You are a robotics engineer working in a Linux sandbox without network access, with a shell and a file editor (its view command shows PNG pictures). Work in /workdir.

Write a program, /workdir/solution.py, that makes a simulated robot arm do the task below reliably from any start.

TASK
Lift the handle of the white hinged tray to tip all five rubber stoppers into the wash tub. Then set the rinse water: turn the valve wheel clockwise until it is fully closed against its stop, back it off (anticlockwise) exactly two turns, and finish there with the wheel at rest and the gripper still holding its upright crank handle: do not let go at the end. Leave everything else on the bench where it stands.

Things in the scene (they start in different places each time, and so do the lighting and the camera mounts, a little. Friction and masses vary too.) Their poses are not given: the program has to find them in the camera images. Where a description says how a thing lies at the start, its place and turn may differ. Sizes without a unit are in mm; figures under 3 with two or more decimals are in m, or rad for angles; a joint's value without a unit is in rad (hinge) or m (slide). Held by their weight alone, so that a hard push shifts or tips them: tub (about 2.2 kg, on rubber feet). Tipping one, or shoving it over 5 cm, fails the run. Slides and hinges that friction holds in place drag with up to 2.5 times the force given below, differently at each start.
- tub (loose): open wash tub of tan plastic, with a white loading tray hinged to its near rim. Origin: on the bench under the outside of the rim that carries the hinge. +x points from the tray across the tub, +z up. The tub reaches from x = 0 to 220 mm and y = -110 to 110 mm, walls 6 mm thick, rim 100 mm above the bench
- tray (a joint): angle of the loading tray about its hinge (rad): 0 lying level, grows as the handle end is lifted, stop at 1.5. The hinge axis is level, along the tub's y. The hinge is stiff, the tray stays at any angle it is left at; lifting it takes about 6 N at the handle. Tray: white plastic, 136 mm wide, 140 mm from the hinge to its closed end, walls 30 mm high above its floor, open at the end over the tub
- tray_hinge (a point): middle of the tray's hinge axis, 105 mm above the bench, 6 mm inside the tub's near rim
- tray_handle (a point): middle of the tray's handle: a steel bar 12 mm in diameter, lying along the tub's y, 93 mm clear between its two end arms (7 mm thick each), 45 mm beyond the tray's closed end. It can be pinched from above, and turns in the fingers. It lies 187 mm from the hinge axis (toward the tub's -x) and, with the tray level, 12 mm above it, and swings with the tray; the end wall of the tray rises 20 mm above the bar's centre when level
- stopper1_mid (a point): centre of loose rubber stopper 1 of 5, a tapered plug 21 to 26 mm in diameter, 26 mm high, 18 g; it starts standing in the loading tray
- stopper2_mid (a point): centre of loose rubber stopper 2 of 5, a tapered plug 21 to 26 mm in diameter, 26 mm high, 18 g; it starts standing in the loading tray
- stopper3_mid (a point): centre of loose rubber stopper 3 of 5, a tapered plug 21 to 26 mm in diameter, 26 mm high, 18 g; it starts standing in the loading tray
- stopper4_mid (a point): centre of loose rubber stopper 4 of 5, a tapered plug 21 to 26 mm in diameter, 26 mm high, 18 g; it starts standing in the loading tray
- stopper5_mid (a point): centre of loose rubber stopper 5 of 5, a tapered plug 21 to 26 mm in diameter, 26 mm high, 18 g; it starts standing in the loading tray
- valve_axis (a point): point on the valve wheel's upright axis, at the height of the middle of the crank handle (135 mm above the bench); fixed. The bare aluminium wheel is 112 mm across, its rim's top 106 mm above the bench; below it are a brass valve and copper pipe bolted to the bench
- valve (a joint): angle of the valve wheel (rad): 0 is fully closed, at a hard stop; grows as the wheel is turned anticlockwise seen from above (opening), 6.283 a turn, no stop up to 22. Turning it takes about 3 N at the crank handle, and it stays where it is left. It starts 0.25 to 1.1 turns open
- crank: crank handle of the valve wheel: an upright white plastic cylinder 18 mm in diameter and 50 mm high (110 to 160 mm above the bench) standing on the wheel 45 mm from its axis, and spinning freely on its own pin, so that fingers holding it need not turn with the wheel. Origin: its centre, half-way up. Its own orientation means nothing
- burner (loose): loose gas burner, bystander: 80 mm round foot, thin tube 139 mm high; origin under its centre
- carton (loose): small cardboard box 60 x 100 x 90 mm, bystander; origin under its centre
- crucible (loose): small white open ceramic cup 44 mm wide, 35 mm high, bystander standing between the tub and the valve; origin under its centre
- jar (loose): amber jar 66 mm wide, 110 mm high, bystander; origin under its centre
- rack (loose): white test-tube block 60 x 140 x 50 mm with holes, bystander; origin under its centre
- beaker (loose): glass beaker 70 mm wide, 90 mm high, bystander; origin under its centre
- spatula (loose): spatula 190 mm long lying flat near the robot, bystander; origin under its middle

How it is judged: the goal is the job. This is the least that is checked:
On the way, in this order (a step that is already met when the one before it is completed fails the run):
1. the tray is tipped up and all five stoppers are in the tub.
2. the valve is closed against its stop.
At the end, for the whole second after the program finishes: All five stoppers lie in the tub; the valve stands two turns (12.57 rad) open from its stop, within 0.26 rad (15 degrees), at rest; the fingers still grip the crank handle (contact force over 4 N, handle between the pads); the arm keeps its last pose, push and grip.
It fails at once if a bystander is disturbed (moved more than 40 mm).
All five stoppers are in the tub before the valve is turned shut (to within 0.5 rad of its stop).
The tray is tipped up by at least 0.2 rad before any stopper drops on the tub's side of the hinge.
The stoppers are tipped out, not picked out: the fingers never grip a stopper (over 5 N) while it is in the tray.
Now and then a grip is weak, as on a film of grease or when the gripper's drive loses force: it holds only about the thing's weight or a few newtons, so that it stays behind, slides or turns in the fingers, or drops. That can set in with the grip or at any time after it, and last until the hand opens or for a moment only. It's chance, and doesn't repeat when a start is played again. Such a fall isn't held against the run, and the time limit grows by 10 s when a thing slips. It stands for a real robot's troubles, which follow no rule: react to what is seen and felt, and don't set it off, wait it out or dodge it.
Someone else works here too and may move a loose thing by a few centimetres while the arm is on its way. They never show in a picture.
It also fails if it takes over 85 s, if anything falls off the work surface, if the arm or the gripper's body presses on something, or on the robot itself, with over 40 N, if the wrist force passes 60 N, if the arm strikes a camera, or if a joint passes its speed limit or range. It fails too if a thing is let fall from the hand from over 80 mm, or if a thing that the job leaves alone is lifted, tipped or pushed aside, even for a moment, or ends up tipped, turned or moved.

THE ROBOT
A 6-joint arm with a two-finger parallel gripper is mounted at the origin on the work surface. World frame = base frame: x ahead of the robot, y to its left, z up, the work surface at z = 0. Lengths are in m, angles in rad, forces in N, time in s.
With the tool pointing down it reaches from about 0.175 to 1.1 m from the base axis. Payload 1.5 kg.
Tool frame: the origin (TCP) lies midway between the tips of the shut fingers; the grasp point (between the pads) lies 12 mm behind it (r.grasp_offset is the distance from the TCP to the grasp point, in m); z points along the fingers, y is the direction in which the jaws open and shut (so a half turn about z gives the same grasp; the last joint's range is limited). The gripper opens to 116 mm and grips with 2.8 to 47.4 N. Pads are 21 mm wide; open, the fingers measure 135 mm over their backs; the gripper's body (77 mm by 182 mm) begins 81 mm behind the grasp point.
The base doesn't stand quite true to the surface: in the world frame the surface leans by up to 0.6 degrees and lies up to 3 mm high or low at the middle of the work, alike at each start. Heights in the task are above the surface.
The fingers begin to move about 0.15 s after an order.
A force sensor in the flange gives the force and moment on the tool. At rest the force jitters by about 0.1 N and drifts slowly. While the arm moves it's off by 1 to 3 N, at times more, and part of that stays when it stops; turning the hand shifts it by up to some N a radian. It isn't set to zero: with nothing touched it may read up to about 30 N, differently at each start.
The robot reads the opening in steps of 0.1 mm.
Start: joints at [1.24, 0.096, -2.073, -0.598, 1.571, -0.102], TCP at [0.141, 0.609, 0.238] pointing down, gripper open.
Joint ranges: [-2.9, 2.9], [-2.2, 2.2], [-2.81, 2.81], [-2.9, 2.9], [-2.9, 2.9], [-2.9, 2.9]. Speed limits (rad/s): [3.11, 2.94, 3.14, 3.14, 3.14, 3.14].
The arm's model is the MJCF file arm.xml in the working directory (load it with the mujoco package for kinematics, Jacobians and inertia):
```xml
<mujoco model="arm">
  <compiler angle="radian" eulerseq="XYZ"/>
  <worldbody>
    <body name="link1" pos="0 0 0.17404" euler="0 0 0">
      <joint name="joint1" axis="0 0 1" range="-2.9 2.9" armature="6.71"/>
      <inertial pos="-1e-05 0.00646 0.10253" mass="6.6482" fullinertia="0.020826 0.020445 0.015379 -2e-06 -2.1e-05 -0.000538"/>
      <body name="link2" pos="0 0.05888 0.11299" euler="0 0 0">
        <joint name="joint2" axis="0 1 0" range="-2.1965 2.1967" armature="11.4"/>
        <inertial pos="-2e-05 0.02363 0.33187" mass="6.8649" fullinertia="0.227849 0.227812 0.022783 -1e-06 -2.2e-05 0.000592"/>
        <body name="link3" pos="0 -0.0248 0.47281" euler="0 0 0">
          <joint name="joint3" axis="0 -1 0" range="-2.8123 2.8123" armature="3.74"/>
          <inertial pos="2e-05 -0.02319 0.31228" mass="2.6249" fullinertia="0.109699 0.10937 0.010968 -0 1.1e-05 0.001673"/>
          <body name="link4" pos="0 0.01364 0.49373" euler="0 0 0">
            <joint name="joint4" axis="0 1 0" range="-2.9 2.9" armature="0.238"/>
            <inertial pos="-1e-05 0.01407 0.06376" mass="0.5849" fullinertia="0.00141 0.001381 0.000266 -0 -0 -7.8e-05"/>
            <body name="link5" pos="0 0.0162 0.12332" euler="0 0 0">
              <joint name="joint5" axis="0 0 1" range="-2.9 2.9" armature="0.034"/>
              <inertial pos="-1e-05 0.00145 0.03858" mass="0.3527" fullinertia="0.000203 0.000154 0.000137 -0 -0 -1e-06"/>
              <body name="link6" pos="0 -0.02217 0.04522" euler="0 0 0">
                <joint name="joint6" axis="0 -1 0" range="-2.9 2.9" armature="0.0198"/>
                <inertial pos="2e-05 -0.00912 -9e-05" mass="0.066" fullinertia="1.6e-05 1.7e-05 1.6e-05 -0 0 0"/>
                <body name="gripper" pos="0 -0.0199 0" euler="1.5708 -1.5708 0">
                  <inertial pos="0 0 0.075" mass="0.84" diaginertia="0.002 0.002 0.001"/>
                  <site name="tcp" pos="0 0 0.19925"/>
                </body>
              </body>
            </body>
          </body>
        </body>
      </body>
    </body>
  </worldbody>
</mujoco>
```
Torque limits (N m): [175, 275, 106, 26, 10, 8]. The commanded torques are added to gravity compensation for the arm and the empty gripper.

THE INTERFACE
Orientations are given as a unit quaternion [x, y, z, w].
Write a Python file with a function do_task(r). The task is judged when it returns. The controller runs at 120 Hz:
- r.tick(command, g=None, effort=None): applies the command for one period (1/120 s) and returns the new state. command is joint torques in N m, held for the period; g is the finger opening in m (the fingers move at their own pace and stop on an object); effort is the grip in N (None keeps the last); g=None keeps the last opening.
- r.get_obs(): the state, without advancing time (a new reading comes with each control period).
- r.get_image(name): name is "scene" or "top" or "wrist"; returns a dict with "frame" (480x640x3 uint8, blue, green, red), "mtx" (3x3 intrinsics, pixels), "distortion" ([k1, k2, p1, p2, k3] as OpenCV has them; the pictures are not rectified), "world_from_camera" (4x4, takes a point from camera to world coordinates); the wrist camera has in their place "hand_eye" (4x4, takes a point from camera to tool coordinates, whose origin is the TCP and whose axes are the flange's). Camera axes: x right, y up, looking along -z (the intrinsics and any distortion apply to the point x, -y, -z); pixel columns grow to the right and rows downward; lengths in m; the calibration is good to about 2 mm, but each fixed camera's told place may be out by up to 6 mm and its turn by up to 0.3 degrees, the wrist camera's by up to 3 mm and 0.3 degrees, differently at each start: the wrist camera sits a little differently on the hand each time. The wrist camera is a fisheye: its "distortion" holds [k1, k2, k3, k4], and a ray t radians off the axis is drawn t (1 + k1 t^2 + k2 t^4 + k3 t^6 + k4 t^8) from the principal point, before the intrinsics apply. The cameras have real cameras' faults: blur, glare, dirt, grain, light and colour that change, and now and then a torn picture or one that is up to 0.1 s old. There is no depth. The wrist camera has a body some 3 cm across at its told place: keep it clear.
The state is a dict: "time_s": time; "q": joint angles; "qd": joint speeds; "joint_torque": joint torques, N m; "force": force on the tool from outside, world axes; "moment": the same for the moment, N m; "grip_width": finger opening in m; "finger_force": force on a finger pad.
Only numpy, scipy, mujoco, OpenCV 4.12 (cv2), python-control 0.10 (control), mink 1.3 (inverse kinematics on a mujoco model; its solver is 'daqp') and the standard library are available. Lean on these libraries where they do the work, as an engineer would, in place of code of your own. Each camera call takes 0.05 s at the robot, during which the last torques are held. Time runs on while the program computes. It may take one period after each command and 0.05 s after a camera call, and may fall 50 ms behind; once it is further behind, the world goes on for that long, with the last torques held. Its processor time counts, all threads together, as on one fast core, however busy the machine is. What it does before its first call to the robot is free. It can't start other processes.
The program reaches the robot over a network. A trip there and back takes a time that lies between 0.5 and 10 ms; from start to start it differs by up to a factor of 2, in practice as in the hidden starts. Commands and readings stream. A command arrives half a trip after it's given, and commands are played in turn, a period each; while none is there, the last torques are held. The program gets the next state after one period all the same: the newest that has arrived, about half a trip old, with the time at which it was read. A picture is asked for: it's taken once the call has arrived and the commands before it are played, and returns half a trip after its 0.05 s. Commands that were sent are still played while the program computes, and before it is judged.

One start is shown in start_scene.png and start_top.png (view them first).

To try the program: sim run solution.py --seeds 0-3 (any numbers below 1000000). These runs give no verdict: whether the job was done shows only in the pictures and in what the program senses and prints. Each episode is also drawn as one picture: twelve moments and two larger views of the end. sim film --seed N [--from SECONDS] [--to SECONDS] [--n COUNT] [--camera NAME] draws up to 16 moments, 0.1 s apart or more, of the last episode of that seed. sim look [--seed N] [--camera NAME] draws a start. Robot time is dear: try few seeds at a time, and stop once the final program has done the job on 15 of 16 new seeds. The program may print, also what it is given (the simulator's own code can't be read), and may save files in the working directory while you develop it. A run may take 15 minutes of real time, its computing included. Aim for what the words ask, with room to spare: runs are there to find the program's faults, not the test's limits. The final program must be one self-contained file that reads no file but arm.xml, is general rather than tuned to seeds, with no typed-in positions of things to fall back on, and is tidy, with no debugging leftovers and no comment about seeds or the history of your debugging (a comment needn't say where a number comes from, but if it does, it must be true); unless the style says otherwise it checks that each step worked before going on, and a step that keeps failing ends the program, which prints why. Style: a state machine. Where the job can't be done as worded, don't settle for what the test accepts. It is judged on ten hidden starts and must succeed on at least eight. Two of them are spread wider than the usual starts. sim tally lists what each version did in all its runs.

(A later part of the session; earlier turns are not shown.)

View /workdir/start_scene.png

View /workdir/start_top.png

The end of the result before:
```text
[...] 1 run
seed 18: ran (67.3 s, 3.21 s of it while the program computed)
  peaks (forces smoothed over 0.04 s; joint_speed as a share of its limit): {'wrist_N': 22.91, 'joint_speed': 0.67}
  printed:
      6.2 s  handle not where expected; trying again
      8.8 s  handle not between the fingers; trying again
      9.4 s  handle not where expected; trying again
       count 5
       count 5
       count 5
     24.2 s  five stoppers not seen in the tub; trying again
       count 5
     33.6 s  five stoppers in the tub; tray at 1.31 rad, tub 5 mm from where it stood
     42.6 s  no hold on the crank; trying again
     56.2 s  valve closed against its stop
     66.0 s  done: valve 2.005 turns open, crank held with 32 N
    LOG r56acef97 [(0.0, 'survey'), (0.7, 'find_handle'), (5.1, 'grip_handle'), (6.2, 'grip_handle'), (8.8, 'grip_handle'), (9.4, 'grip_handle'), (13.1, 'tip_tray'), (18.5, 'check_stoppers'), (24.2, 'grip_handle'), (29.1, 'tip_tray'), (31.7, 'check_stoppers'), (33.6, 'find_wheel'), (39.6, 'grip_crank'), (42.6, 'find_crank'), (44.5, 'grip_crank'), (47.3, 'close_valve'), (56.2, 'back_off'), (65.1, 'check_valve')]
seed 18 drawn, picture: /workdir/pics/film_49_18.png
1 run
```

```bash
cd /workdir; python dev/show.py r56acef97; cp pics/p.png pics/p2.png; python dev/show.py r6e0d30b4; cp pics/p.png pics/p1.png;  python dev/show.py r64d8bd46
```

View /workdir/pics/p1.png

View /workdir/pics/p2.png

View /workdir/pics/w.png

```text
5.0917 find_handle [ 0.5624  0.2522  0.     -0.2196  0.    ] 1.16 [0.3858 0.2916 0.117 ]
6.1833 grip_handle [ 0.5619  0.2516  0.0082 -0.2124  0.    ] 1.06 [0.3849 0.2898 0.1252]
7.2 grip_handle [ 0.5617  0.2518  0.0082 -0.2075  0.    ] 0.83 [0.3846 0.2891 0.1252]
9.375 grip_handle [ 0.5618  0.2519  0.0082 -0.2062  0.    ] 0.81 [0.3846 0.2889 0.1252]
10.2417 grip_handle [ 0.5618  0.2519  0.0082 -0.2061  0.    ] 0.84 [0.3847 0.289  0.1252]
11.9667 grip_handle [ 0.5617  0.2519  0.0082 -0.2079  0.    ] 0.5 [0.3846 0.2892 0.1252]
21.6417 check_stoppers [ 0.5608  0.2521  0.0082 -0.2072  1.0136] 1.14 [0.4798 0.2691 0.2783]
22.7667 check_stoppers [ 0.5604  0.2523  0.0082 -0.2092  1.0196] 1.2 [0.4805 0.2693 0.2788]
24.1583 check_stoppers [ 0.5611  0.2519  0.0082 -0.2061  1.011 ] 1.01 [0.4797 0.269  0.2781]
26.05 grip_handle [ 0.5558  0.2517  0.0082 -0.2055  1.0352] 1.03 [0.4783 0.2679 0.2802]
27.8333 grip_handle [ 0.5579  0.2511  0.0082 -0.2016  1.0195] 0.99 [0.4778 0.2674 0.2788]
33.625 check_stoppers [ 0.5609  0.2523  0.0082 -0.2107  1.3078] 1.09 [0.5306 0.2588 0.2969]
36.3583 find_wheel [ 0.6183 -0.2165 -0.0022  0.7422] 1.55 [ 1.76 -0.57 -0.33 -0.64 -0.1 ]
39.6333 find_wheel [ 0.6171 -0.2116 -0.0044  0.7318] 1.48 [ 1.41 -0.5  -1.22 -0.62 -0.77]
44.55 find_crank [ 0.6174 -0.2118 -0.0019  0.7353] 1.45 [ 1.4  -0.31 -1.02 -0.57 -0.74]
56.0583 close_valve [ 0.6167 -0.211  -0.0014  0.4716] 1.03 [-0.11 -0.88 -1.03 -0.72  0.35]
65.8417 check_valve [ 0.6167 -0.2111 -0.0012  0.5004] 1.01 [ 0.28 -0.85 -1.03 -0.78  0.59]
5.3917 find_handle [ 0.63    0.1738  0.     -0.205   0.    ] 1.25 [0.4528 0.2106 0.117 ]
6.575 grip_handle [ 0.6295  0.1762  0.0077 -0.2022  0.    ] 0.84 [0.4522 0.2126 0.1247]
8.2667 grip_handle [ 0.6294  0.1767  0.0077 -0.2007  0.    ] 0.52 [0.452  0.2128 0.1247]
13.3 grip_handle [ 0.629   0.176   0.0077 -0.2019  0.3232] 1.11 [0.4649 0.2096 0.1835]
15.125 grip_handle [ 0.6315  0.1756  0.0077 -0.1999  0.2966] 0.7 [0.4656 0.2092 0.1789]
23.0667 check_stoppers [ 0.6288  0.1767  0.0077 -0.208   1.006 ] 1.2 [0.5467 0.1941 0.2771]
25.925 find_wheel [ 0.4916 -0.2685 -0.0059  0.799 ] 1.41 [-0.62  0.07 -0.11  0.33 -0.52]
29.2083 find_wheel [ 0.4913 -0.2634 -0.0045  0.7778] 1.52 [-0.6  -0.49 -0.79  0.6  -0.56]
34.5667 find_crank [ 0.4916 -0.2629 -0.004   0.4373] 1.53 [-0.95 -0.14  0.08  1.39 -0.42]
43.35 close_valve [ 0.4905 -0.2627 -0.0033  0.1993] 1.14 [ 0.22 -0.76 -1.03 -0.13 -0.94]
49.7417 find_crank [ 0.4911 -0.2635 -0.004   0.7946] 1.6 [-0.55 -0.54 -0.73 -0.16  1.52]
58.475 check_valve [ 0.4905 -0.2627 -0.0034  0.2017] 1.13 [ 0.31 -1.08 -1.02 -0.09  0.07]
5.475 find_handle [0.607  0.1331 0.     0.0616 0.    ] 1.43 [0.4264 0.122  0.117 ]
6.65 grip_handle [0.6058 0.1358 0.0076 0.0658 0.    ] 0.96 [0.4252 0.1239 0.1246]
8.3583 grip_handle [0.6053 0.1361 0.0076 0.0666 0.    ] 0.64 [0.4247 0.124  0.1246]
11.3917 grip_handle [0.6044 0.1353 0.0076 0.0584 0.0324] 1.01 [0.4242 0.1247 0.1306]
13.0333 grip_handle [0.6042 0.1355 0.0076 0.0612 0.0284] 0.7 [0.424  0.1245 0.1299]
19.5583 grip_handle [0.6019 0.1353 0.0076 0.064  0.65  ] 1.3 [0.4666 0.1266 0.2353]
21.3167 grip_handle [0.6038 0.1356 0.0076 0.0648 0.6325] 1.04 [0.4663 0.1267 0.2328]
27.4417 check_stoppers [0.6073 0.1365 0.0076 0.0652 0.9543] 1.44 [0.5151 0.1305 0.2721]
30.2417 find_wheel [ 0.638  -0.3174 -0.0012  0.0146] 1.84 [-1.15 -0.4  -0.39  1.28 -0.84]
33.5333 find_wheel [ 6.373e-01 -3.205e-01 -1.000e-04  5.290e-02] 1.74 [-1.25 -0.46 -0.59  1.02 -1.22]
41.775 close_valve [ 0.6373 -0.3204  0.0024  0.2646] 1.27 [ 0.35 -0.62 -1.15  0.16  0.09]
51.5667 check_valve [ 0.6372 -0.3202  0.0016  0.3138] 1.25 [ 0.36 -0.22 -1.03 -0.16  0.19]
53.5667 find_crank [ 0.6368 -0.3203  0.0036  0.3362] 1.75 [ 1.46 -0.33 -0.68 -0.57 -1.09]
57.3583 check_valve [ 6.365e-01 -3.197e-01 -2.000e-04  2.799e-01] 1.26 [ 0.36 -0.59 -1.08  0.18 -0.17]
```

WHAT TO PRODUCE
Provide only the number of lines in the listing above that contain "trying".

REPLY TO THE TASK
5